Она даже не думала, пока сидела в комнате. Мысли больше не ладились, не вели никуда, куда она была бы готова отправиться. Ее наполняла бессловесная, бесформенная боль и огромный масштаб этой маленькой коробочки.
В половике у очага прожжены черные дыры, которых она не замечала прежде этого дня. Распускается плетеная подставка под ноги. Почему всему обязательно приходит конец?
Дверь, как обычно, была закрыта на замок, и Мэй не услышала, как вошла смертоведка. Только подняла взгляд от коврика – а миссис Гиббс уже стояла у стула, и пылинки на фоне ее фартука казались толчеными крыльями черного мотылька. Словно предыдущих восемнадцати месяцев вовсе не было, словно миссис Гиббс в тот первый раз так по-настоящему и не ушла из дома. Только сменились освещение, фартук, улетели бабочки, день вышитого лета сменила ночь. Найди отличия между картинками. И ребенок у Мэй тоже изменился. Исчезла ее медноголовая деточка, а вместо нее оказалась эта твердая белокурая кукла. И сама Мэй – очередная перемена. Она была уже не той девушкой, что рожала ребенка.

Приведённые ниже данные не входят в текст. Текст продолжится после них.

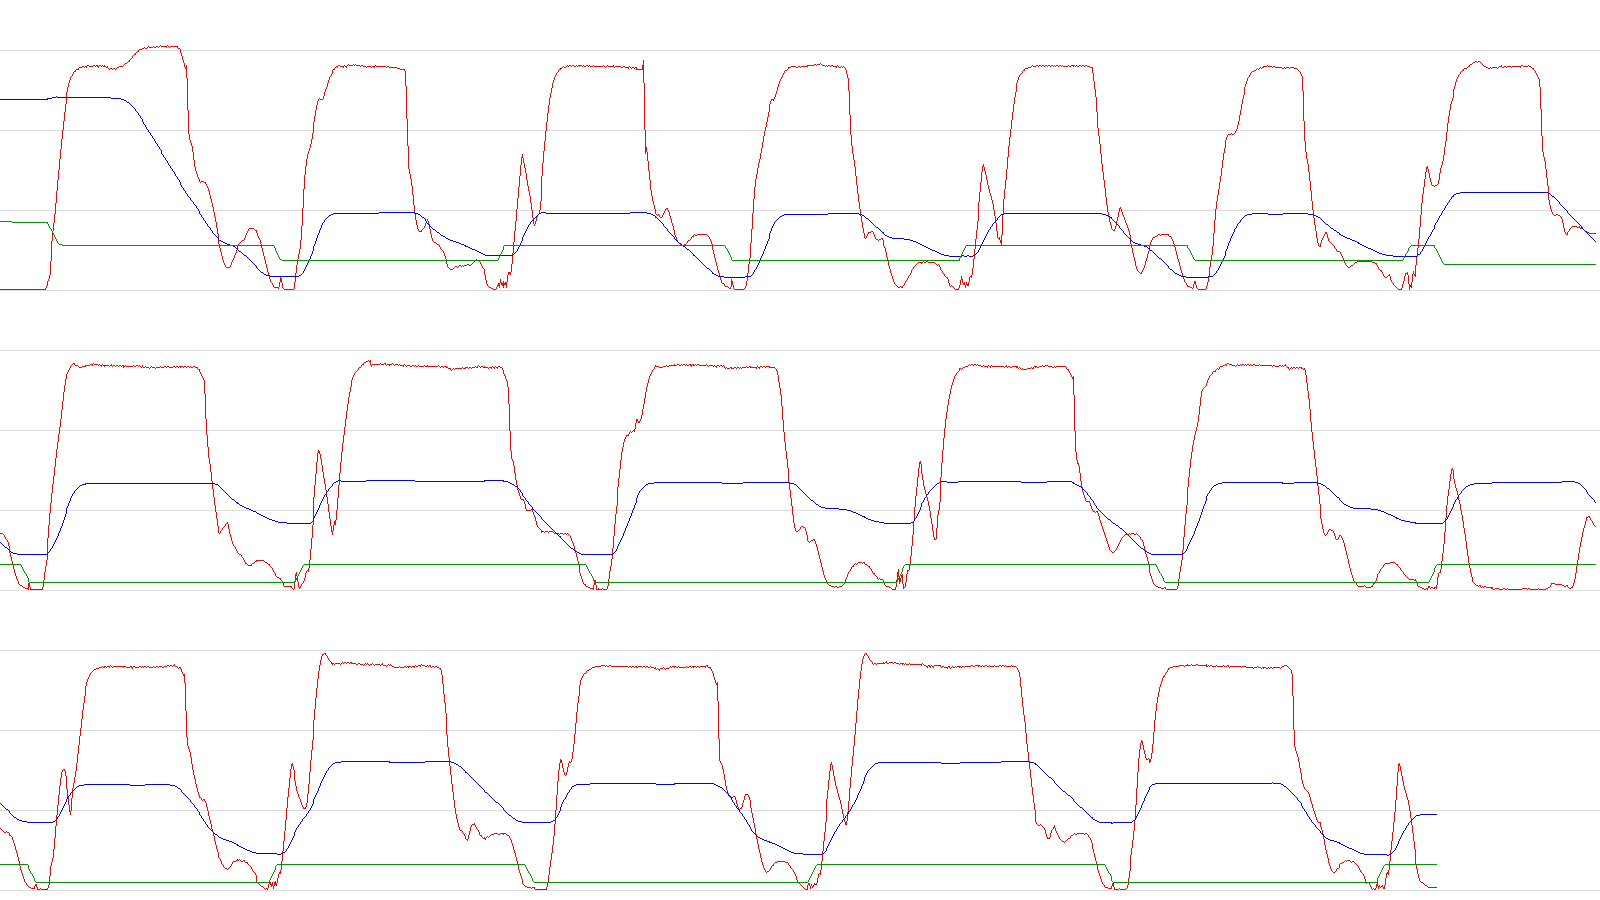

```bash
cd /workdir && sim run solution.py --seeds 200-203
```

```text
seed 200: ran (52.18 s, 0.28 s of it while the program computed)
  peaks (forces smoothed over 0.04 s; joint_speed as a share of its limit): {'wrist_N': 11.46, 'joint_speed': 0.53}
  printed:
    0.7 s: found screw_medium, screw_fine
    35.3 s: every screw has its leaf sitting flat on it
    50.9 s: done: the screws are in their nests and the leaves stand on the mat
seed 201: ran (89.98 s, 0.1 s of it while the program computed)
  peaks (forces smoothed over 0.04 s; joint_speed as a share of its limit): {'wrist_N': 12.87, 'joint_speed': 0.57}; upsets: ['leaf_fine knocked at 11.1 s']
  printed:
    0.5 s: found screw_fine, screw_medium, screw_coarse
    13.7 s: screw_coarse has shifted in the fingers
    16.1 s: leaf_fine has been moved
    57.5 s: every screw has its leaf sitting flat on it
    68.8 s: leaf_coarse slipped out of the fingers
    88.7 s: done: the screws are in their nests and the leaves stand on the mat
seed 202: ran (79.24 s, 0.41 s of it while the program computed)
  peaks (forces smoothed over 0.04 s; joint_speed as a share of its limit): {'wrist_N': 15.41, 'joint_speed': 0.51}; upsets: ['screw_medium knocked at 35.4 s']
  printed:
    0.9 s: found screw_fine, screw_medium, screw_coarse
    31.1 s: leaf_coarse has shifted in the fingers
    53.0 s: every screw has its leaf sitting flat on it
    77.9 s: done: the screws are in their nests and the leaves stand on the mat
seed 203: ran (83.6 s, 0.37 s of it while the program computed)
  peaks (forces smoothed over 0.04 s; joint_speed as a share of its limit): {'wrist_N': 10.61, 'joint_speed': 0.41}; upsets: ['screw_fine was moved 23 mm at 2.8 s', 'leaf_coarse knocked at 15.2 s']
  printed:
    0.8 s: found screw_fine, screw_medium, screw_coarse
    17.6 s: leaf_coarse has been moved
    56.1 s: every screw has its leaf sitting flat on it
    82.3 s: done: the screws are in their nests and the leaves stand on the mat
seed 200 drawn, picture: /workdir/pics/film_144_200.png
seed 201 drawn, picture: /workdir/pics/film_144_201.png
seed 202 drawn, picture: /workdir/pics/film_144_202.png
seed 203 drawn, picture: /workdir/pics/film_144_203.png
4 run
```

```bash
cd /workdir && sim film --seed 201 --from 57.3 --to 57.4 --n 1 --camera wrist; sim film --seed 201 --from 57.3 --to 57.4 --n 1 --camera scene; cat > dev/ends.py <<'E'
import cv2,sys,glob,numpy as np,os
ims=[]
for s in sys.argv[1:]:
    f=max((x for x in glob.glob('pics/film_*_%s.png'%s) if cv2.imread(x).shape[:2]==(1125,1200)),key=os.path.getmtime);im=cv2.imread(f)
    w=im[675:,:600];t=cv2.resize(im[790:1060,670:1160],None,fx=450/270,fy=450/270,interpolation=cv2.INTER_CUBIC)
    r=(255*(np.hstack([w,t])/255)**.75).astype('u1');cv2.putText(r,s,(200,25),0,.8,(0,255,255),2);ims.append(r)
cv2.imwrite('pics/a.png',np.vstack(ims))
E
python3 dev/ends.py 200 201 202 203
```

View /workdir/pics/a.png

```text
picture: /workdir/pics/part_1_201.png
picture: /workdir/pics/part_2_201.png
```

На самом деле при ближайшем рассмотрении Мэй поняла, что вся картина стала иной, состояла из одних отличий. Лишь смертоведка оставалась прежней, хотя и надела новый передник. Щеки ее, как апельсины в рождественских чулках, нисколько не изменились, как и выражение, которое говорило все, что только хочешь услышать.

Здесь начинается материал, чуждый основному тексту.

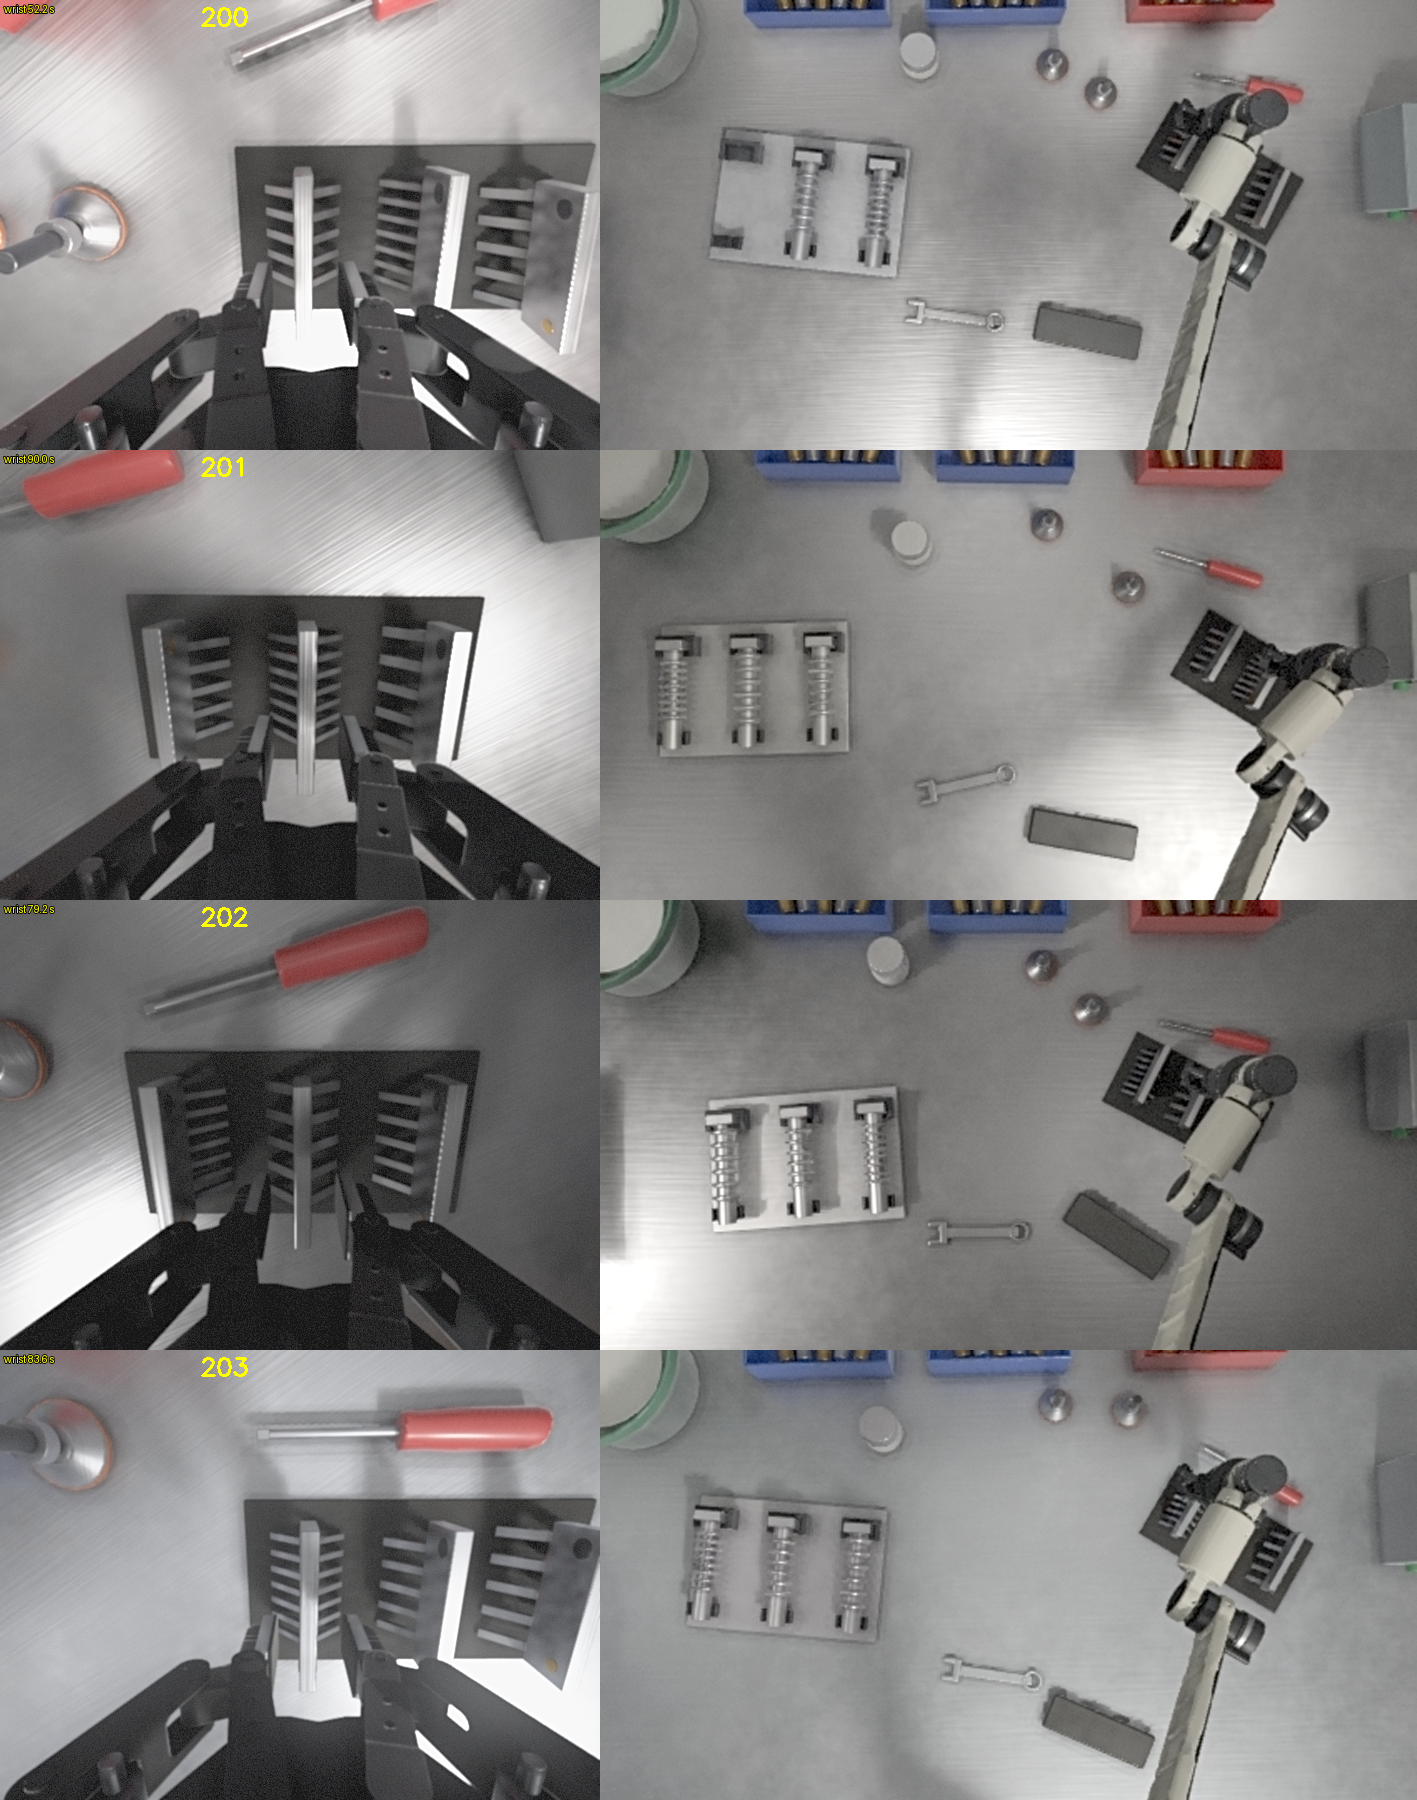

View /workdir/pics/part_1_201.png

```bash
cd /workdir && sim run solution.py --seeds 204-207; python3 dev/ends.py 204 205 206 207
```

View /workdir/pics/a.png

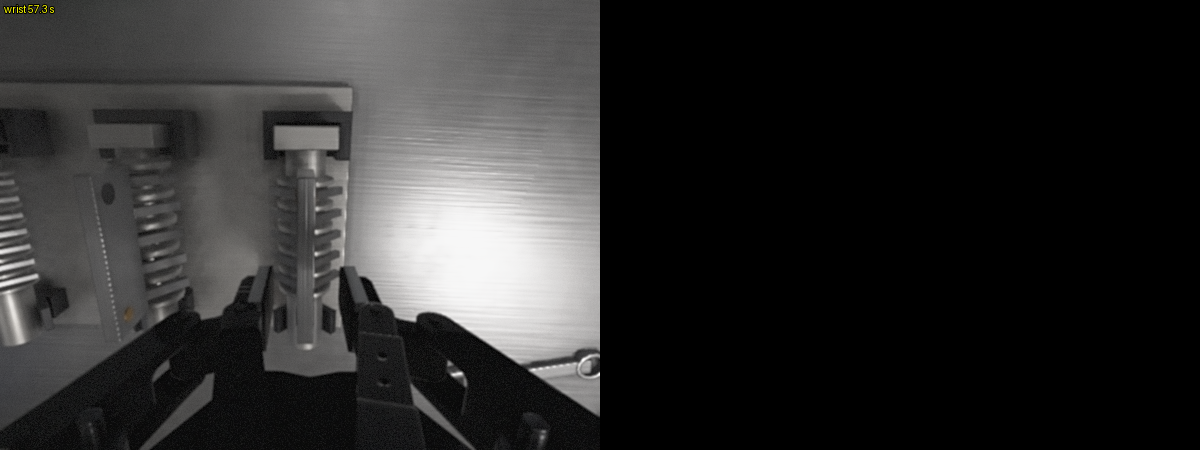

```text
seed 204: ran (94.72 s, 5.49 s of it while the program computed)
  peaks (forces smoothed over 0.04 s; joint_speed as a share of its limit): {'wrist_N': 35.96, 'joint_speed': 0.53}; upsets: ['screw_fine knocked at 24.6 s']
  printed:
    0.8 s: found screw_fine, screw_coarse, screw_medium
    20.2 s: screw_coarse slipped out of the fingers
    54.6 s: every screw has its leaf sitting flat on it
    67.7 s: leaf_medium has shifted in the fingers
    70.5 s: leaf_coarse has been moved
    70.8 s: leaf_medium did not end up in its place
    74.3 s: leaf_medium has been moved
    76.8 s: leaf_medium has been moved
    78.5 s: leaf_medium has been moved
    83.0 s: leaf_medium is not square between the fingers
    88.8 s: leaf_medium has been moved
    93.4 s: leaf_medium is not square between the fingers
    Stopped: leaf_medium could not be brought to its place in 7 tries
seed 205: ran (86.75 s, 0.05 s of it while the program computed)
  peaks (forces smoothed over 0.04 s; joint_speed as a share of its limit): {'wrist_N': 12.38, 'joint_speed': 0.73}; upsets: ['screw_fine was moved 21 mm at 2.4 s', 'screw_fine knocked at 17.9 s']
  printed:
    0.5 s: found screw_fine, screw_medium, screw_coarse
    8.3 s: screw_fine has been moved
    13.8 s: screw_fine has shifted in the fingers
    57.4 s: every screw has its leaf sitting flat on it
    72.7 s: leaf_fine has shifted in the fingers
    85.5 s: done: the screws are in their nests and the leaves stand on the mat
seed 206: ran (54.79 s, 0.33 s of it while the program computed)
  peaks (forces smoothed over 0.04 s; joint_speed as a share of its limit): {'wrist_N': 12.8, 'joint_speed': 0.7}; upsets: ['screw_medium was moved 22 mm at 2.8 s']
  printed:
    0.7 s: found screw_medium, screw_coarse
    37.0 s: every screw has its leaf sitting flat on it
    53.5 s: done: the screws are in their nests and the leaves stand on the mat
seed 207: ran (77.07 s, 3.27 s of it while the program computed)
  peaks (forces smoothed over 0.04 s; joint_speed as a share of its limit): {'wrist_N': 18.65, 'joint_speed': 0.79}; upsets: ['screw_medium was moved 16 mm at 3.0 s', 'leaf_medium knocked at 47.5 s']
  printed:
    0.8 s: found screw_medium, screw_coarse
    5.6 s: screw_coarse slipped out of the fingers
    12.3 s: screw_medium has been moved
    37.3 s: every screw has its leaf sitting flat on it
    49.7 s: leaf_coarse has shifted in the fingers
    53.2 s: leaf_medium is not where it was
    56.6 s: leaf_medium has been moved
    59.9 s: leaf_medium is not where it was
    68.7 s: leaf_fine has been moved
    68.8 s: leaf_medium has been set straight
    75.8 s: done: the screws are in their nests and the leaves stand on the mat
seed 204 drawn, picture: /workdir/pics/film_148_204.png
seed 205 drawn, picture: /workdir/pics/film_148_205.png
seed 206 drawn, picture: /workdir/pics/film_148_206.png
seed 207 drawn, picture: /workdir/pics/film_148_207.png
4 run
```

– И снова здравствуй, голубка моя, – сказала миссис Гиббс.
«Здравствуйте» в ответ было отлито из свинца. Оно покинула уста Мэй и ухнуло на циновку – слиток речи, тупой и бесцветный, из которого не построишь разговора. Смертоведка аккуратно обошла его и продолжила:
– Если не хочется говорить, голубушка, то и не говори. Но если это тебе нужно, а ты не знаешь, как, то расскажи мне все, что твоей душе угодно. Я тебе не родная и я тебе не судья.

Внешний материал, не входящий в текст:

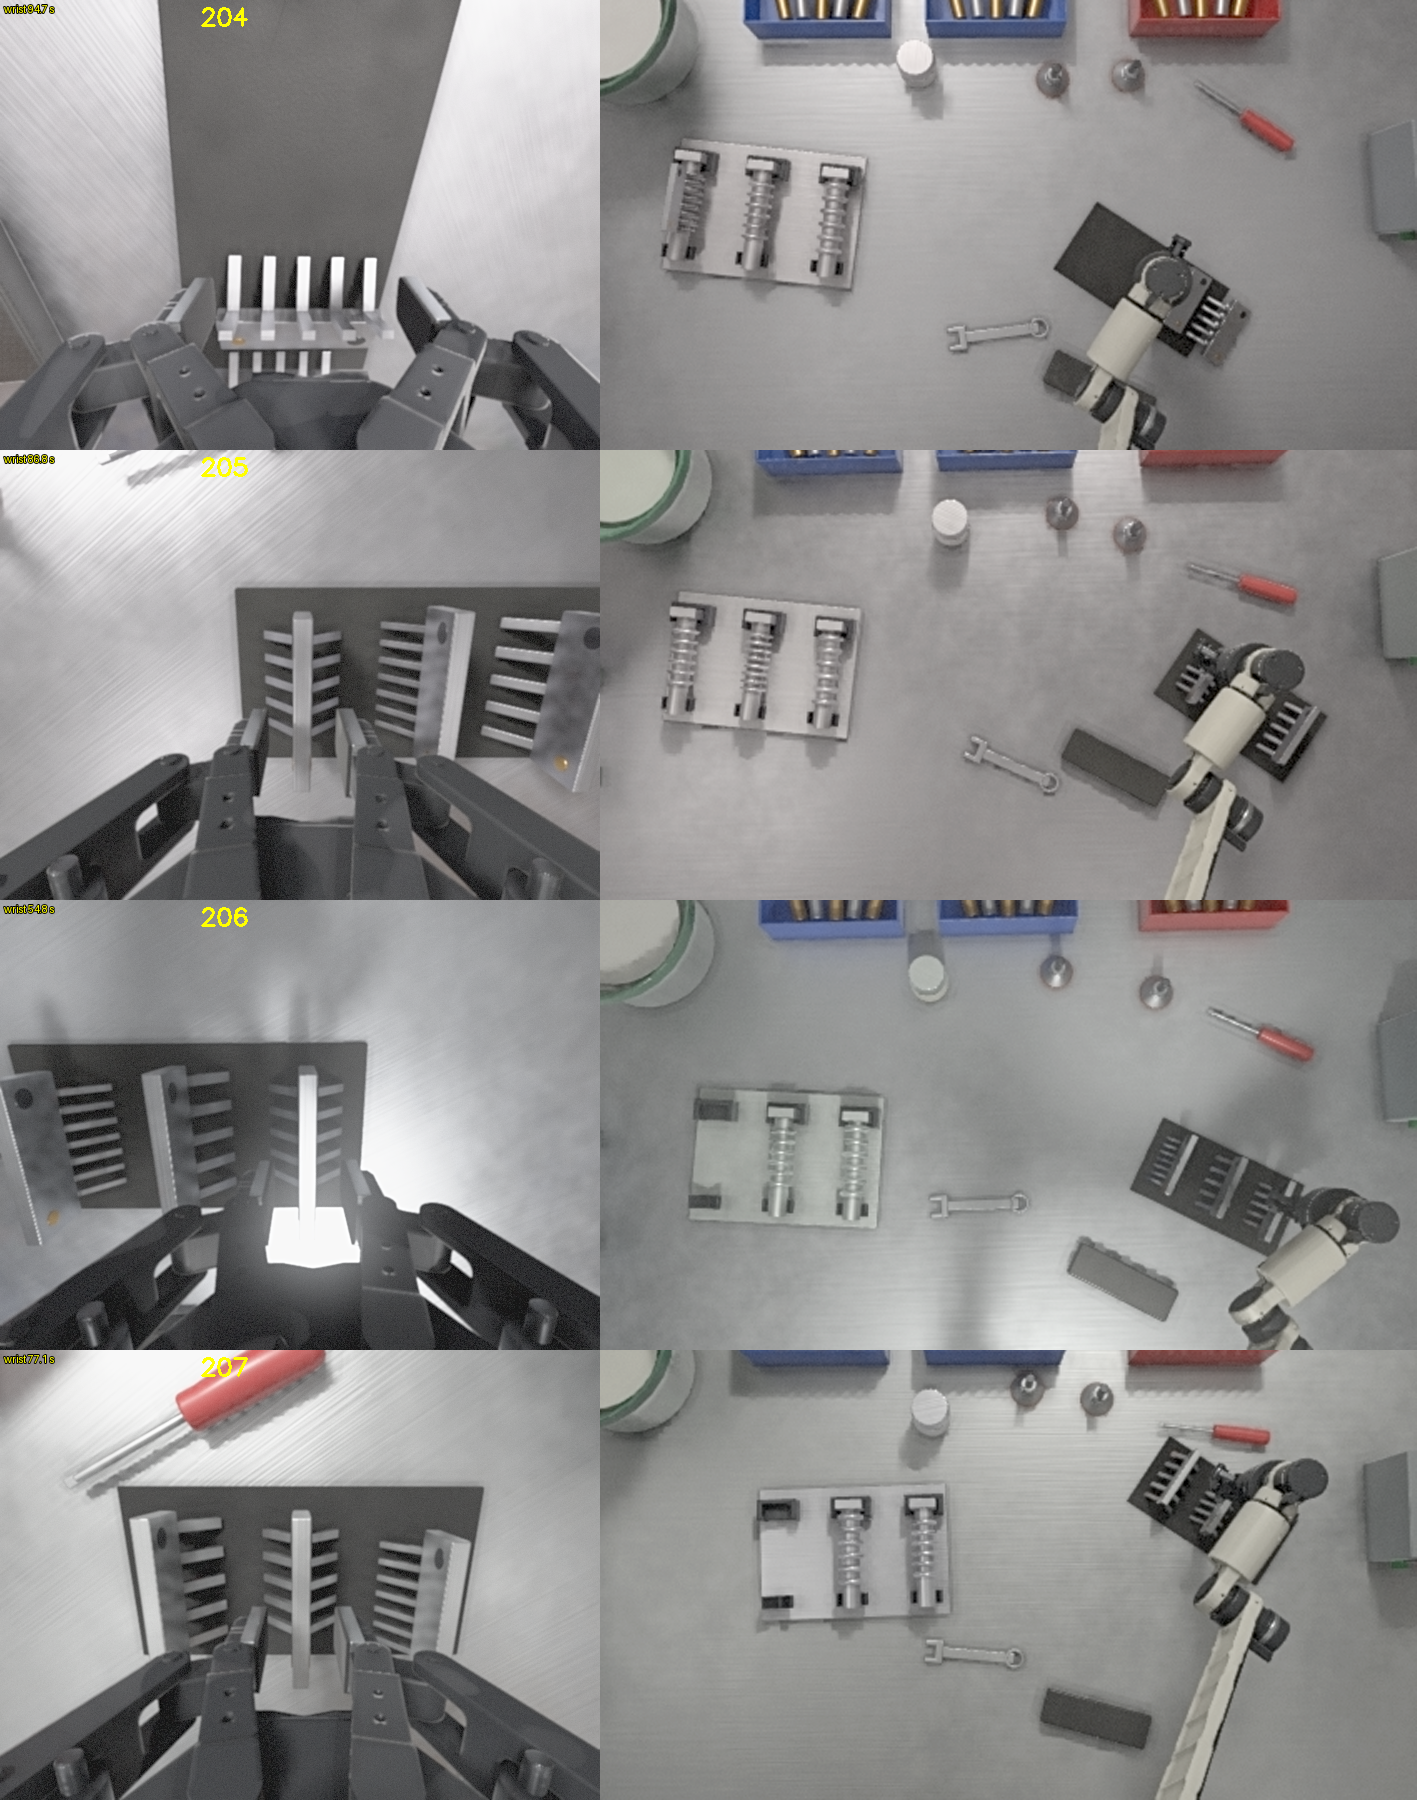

Единственным желанием Мэй было отвернуться, хотя она и признала, по крайней мере внутренне, что миссис Гиббс задела за живое. В последние два дня ей не с кем было поговорить по-настоящему, – разве что с самой собой. Она не могла сказать Тому и двух слов, не разрыдавшись. Они доводили друг друга до слез, хотя оба ненавидели плакать. Это слабость. А кроме того, Тома не было рядом. Он работал. От мамы Мэй, Луизы, тоже не было никакого проку, и не только потому, что мама легко то и дело ударялась в слезы. Скорее, Мэй словно подвела мать. Не стала хорошей матерью в свой черед, не продолжила ткать родительский гобелен. Спустила петли и опозорила семью. Она не могла посмотреть им в глаза – а они не могли помочь. А попытка тетушки вовсе кончилась ужасной сценой, которую Мэй выталкивала из памяти.
47
Meat-safe – невысокий шкаф, где хранились продукты до широкого распространения ледников и холодильников.
48
Сленг кокни, основанный на рифмовке, обозначает «наверх в постель».